New Zealand needs to go beyond fast-tracking counter-terrorism laws to reduce the risk of future attacks
New Zealand’s second terrorist attack in two years highlights weaknesses in existing counter-terrorism laws in preventing violent extremism. Beyond fast-tracking changes to terrorism suppression laws, there are still other areas of law and policy in New Zealand we need to urgently review.
Legislative change was already underway as part of an omnibus bill on terrorism. Following Friday’s attack, Prime Minister Jacinda Ardern will push parliament to pass those changes to terrorism suppression laws by no later than the end of this month, enabling stronger action against people who are considered a terrorist threat.
The perpetrator of Friday’s terrorist attack at an Auckland supermarket was under 24-hour surveillance and had recently been in prison for other terrorism-related offences. But as the judge noted, he could not be detained because the planning of a terror attack is not an offence under current laws.
The public has already made submissions on the new rules, and Ardern said a select committee is now considering changes that could prevent a similar attack.
While this will be very useful in the future, it is unclear how much value it would have had in yesterday’s attack.
Apart from the fact that law would have have had to exist before the attacker’s original convictions — it could not be retrospective — the elements of the crime (intent and ability to carry out the threat) would still have to be proven.
There are two other areas of law and policy that should be reviewed now. The possession or threat of violence with knives in public places is unlawful in New Zealand, but we may now need to consider rules around their sale and accessibility.
Another set of laws needing to be re-examined relate to how a Sri Lankan national who was a known high-level security risk managed to reside in New Zealand. As a principle, any non-citizen who represents a threat to national security should be deported.
This includes refugees. If compelling reasons of national security can be shown in a court of law with all appropriate safeguards, they too should be expelled. In exceptional circumstances, even if someone is a citizen of New Zealand but has citizenship elsewhere, and they act against the interests of the country, there are options to expel them.
This may be the biggest gap in our defences, this time. But when the review is done, we must have zero tolerance for extremists, of any flavour, who represent a serious threat to national security.
The attack was classified as an act of terrorism because it was done with the purpose of advancing an ideological, political, or religious cause that intended to cause terror in the country or force the government to change a position.
The fact it was ISIS-inspired is significant.
The world has watched the influence of ISIS in Afghanistan. It had taken seven years to defeat ISIS in Iraq and Syria, and at the height of that conflict, there were an estimated 30 to 40 extremists under watch in New Zealand.
Those figures were vague, and we can assume they were lower during the years ISIS lost influence and the war on terror faded from view. As ISIS efforts in the Middle East collapsed, New Zealand’s concern turned more to those attempting to return from the war zones.

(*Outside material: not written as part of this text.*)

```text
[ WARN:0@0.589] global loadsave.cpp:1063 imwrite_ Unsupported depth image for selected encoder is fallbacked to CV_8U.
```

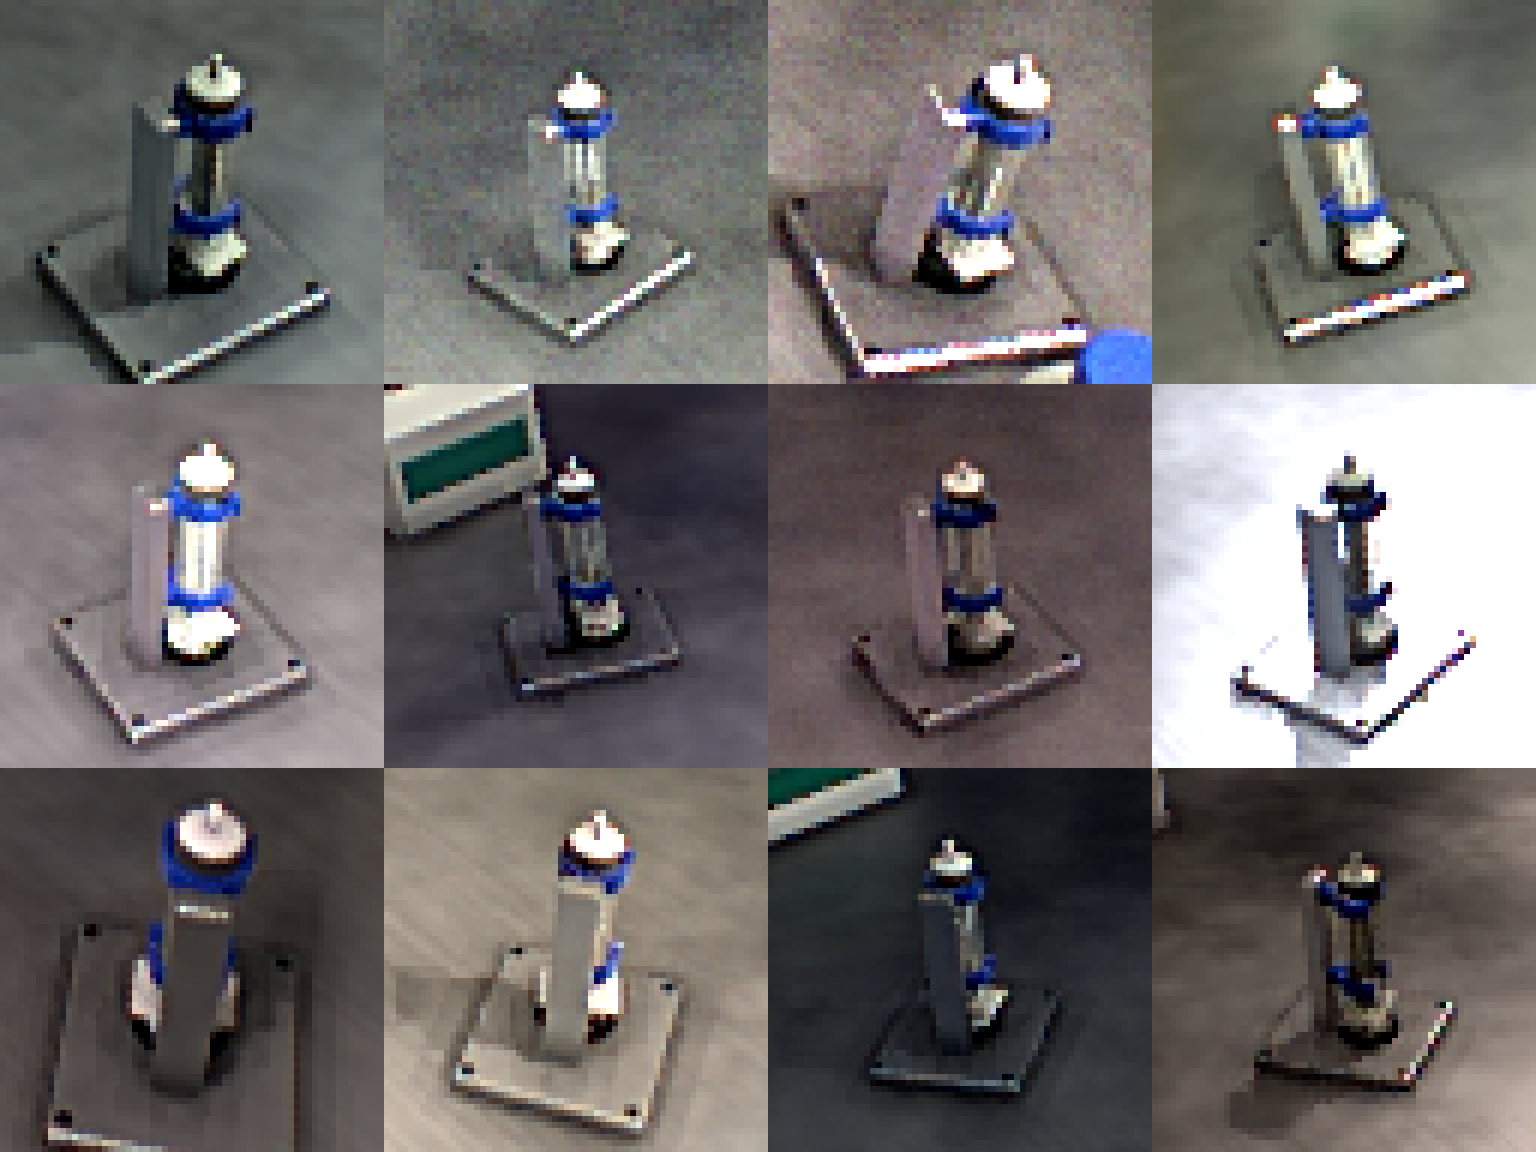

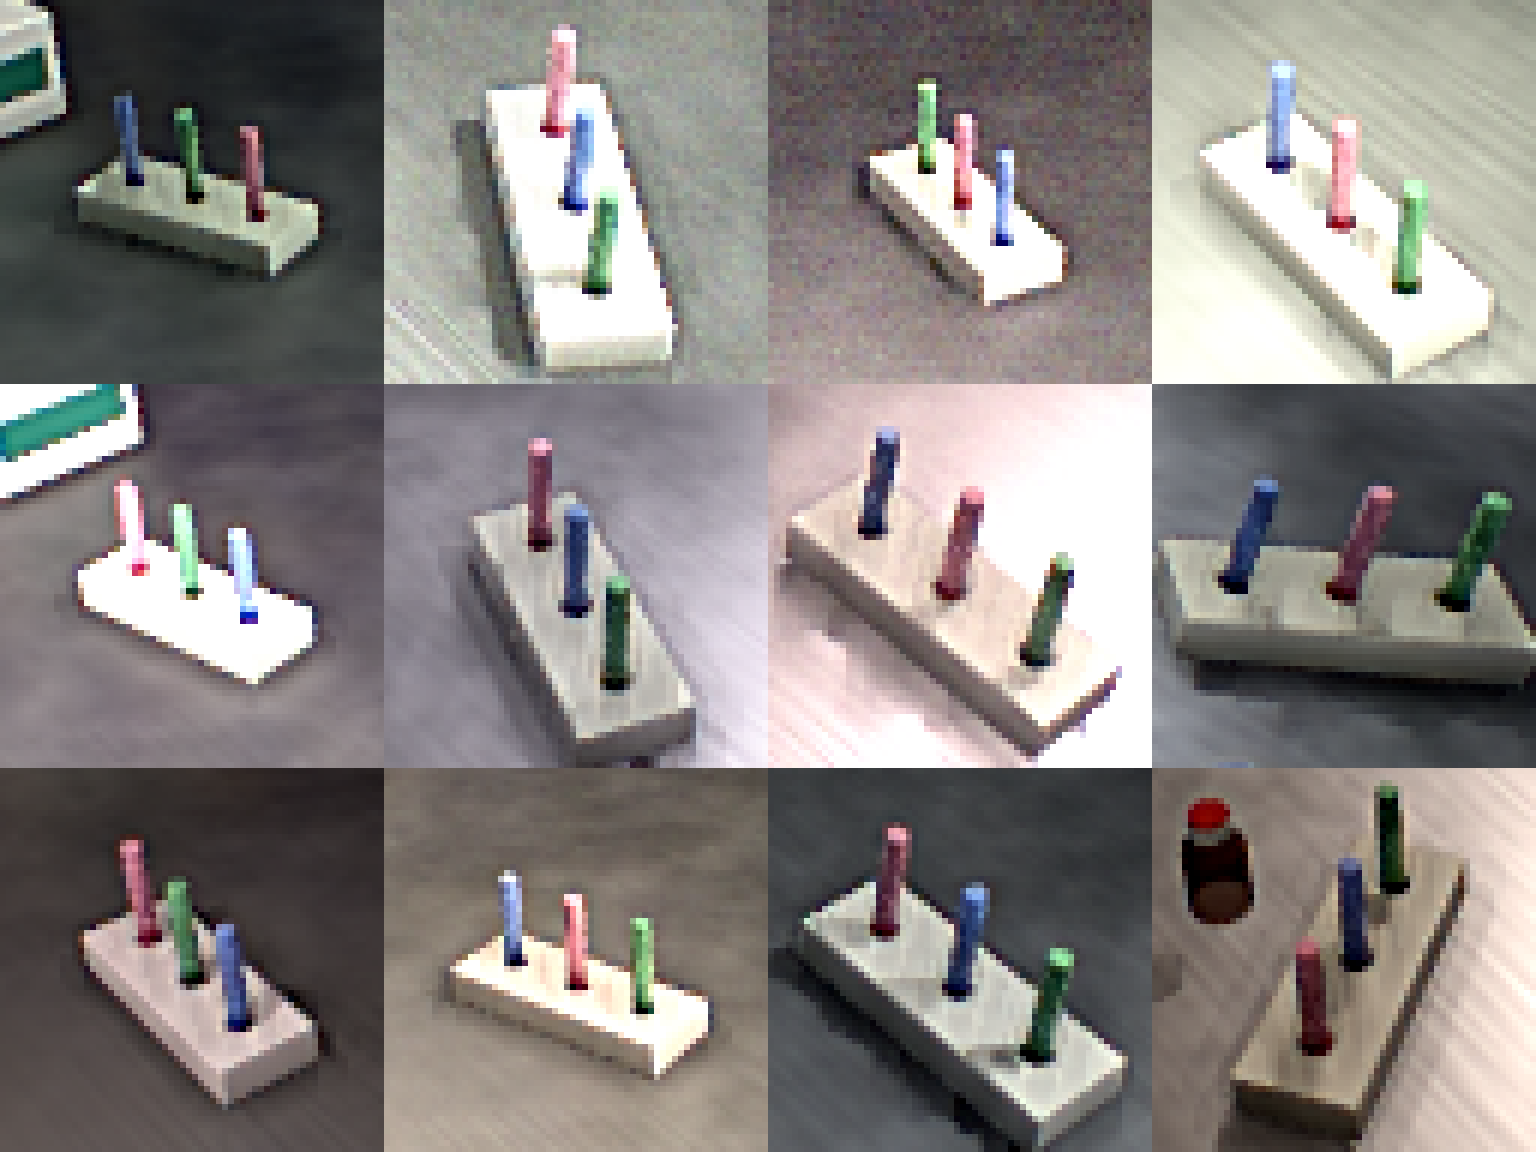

The focus was primarily on New Zealand ISIS operatives overseas, but the influence in New Zealand was not invisible.
In 2016, a man was prosecuted for possession of objectionable material after he walked into the US embassy in Auckland, wearing an ISIS shirt, and asked if the embassy was “bomb proof”.
In another instance, a man with prior convictions for intimidating behaviour, threatening to kill, and assault with a weapon, was found guilty of possessing 62 items of objectionable material and making and distributing material from Islamic State, which the government had classified as a terrorist organisation. He was sentenced to three years and nine months in jail.
The laws around terrorism tend to evolve quickly after, not before, major attacks. For New Zealand, this meant our current foundation law, the Terrorism Suppression Act 2002 followed the attacks in the United States on September 11 2001.
This law has been amended multiple times over the following years, as the nature of the threat, and the need to better confront it, changed. Our most recent changes followed when terrorism hit New Zealand on March 15 2019.
The Christchurch mosque attacks were not fuelled by religious extremism but right-wing extremism. Other mass shootings around the same time period may have been narrowly avoided.
The government responded with a Royal Commission, legal change prohibiting firearms used in the attack and initiatives such as the Christchurch Call.
Agencies at the forefront of counter-terrorism reviewed their settings, splitting their counter-terrorism effort between violent extremism motivated by white identity and that motivated by religious faith.
As a result, New Zealand was better prepared for a terror attack. At the time of the Christchurch mosque attacks, the terrorism threat level was deemed low.
Yesterday, it was at medium, meaning an attack was “feasible and could well occur”. That proved to be right. New Zealand authorities were better prepared than last time, but gaps still allowed the attack to succeed. There is much more work to be done. Such incidents must not be allowed to repeat.